What is the Maximum power dissipation

  • 0
    TI__Mastermind 49896 points

    Hello Devon,

    Maximum power dissipation is determined by the package thermal resistance and your maximum ambient temperature.

    You need to determine the total load and quiescent currents, convert to watts, then multiply by the package thermal resistance (thetajA).

    This will give you the *rise* in temperature over ambient. Remember that "ambient" also needs to include your maximum system temperature (say 70°C). Keep in mind that the board temperature may be higher than the system ambient air temp if there are power dissipating devices on the board.

    For example, if the total calculated dissipation is 100mW, and you are in the TSSOP-8 package, then the total temp rise will be 0.1W * 149C/W = 14.9°C over ambient.

    The calculated total maximum temperature cannot be higher than the Maximum Junction Temperature (150°C).
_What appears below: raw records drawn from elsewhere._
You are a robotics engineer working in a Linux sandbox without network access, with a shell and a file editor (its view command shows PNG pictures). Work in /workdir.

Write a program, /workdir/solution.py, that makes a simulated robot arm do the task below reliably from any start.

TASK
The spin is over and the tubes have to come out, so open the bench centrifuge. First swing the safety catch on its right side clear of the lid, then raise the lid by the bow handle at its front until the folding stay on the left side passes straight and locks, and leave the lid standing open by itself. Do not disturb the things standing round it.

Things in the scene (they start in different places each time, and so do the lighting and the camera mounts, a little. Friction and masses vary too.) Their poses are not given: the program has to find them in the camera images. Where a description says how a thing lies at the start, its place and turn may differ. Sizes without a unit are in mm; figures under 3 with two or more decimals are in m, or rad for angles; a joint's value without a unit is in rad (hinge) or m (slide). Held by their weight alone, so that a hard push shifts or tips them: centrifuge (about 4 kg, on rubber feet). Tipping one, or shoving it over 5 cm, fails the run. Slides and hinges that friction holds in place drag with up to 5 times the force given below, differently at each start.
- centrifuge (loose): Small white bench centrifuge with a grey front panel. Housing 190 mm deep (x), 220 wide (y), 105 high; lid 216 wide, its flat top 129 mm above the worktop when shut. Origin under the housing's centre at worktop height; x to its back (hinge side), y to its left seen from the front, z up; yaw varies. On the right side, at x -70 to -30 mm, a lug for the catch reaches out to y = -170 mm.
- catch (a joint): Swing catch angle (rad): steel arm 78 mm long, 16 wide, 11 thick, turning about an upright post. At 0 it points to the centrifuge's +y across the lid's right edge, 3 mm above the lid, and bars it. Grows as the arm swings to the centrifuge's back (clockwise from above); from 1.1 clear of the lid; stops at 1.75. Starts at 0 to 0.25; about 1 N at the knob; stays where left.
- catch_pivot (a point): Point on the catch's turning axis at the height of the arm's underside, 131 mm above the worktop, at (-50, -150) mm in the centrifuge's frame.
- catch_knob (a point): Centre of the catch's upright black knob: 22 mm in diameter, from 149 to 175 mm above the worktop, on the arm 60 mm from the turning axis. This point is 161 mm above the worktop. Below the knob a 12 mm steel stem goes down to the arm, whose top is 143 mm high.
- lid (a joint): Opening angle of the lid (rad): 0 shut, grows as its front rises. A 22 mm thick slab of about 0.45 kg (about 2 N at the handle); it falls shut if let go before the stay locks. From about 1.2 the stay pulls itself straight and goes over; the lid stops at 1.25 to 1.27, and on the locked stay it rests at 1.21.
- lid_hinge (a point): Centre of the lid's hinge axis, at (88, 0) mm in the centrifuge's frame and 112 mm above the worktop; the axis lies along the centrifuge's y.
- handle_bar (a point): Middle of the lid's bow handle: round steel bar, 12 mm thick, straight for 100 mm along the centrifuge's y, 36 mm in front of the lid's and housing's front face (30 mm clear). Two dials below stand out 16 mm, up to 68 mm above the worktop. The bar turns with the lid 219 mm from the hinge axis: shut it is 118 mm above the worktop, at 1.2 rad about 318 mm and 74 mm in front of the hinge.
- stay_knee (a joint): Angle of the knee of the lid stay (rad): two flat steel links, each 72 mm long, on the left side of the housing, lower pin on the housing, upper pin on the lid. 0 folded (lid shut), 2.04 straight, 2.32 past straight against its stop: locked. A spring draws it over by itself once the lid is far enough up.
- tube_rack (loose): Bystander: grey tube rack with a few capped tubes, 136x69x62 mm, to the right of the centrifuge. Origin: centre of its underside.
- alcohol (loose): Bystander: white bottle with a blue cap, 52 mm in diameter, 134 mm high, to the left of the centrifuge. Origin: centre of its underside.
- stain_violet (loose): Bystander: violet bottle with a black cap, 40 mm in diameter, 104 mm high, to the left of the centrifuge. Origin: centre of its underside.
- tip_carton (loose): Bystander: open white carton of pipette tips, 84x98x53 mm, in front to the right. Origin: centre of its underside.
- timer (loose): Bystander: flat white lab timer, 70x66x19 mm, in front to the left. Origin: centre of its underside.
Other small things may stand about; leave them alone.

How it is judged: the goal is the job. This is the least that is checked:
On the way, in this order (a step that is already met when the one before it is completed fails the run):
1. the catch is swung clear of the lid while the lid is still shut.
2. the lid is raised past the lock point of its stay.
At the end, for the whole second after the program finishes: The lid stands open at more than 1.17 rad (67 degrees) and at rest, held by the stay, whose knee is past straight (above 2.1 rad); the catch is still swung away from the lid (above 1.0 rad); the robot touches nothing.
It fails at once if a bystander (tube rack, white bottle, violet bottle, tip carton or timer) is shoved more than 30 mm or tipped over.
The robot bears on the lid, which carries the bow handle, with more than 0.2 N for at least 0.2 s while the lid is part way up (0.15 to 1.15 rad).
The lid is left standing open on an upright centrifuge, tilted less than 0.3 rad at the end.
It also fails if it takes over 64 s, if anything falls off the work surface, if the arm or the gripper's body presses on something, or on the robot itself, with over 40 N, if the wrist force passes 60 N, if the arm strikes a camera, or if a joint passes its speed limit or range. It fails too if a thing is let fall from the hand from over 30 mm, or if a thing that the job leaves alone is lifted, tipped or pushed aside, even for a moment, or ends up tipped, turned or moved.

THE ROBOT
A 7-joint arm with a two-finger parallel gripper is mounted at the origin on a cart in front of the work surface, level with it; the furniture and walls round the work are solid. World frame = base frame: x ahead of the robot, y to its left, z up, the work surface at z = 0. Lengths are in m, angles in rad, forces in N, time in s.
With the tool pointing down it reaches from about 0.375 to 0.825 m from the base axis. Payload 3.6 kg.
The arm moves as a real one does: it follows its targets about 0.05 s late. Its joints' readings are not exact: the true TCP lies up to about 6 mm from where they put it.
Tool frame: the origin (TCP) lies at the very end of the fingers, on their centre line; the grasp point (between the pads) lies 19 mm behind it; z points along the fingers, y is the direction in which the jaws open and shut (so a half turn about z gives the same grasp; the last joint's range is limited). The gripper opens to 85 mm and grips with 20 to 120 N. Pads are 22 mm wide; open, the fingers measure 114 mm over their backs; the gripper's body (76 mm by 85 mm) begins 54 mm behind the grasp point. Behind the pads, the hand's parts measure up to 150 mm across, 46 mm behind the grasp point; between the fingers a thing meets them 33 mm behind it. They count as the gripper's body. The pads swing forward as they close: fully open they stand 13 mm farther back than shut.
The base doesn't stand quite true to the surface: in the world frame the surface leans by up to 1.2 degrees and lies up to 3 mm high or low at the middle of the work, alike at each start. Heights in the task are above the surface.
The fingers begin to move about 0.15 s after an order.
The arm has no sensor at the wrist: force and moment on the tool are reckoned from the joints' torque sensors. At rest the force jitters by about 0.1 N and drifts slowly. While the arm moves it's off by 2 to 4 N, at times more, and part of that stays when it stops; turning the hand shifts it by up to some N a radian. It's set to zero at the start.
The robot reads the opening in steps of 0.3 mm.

In practice, you want to keep the junction temp to less than that, preferably to the maximum specified temp range spec (125°C).

    We can work the formula backwards to find the maximum permissible power dissipation.

    Lets use the TSSOP-8 package as the worst case:

    Assuming:

    TSSOP package at 149°C/W

    Maximum System temp: 70°C

    Maximum Junction Temp: 125°C

    So:

    125°C - 70°C = 55°C maximum allowable rise

    55 / 149 = 0.37W maximum power (seems reasonable)

    Remember that the total power must include the power for *each* output, as well as the quiecent supply current of the comparator.

    Figuring out the power of each output gets a little complicated. You must multiply the output current times the amount of voltage dropped across the output.

    So, looking at figure 3, if the load is 10mA, the voltage dropped is 200mV. 10mA * 200mV = 2mW (or 4mW total for both channels).

    The supply power is the total quiescent current times the supply voltage (use worst case supply current).

    Assuming a 5V supply, total quiescent supply current is 1mA (be careful of per-channel specs - you have two channels). 5V * 1mA = 5mW

    So your total power is 2mW + 2mW + 5mW = 9mW - well below the 370mW maximum. 9mW * 149C/W = 1.3°C rise! Not worth worrying about..

    Again - you need to run these with your own numbers - particularly if using high supply voltages and heavy (>20mA) loads.